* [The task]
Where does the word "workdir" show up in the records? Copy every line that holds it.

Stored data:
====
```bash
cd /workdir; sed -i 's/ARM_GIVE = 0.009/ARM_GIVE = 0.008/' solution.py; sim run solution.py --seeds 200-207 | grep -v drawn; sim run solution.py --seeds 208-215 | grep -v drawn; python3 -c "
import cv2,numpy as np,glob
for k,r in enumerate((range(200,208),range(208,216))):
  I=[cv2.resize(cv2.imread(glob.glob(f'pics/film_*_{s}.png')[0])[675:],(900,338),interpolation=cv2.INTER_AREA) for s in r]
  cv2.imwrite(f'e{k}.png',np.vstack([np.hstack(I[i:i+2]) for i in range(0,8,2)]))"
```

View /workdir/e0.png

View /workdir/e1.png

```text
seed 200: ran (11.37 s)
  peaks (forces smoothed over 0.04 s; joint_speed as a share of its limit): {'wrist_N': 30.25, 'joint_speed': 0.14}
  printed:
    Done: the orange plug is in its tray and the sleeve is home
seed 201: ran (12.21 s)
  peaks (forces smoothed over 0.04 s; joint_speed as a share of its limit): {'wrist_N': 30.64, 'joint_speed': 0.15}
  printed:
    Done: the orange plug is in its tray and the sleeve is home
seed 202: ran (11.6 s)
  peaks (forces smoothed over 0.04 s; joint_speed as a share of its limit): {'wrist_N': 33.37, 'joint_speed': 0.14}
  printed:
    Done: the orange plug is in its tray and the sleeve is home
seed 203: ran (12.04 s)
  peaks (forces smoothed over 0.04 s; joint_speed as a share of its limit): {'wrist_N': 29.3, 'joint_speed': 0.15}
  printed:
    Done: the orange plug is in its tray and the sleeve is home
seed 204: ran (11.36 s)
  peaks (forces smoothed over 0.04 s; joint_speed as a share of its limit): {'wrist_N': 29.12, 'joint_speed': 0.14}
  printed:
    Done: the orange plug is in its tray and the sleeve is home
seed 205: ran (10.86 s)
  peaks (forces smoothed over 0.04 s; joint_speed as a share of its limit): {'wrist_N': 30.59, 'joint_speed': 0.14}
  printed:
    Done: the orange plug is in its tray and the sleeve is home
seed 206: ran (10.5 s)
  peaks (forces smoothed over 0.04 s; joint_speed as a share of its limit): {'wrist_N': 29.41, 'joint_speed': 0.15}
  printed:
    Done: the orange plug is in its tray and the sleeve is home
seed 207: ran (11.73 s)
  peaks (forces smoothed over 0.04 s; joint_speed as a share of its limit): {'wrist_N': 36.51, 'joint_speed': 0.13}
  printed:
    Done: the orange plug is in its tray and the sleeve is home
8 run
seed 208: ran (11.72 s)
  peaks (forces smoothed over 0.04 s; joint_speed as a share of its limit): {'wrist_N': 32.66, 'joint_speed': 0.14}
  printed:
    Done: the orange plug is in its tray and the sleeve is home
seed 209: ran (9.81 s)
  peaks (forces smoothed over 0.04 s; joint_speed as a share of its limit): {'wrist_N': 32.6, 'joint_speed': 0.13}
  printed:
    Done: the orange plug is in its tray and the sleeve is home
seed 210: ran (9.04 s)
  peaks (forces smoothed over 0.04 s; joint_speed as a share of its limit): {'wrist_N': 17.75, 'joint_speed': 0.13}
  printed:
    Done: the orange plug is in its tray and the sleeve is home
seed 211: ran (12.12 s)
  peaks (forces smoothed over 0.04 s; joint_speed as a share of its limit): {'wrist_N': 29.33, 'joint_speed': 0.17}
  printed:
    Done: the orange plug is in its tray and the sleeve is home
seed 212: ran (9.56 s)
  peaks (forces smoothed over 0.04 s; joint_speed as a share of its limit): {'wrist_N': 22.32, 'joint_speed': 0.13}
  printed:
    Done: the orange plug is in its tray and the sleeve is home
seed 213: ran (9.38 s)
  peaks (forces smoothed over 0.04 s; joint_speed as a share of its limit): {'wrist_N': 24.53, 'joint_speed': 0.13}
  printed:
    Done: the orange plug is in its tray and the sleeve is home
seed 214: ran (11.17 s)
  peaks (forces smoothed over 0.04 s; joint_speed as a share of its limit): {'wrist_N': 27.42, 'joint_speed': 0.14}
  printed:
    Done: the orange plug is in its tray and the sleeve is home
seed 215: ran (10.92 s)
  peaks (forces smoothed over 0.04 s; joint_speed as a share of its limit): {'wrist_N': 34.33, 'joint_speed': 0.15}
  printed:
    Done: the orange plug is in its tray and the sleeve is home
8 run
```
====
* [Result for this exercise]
cd /workdir; sed -i 's/ARM_GIVE = 0.009/ARM_GIVE = 0.008/' solution.py; sim run solution.py --seeds 200-207 | grep -v drawn; sim run solution.py --seeds 208-215 | grep -v drawn; python3 -c "
View /workdir/e0.png
View /workdir/e1.png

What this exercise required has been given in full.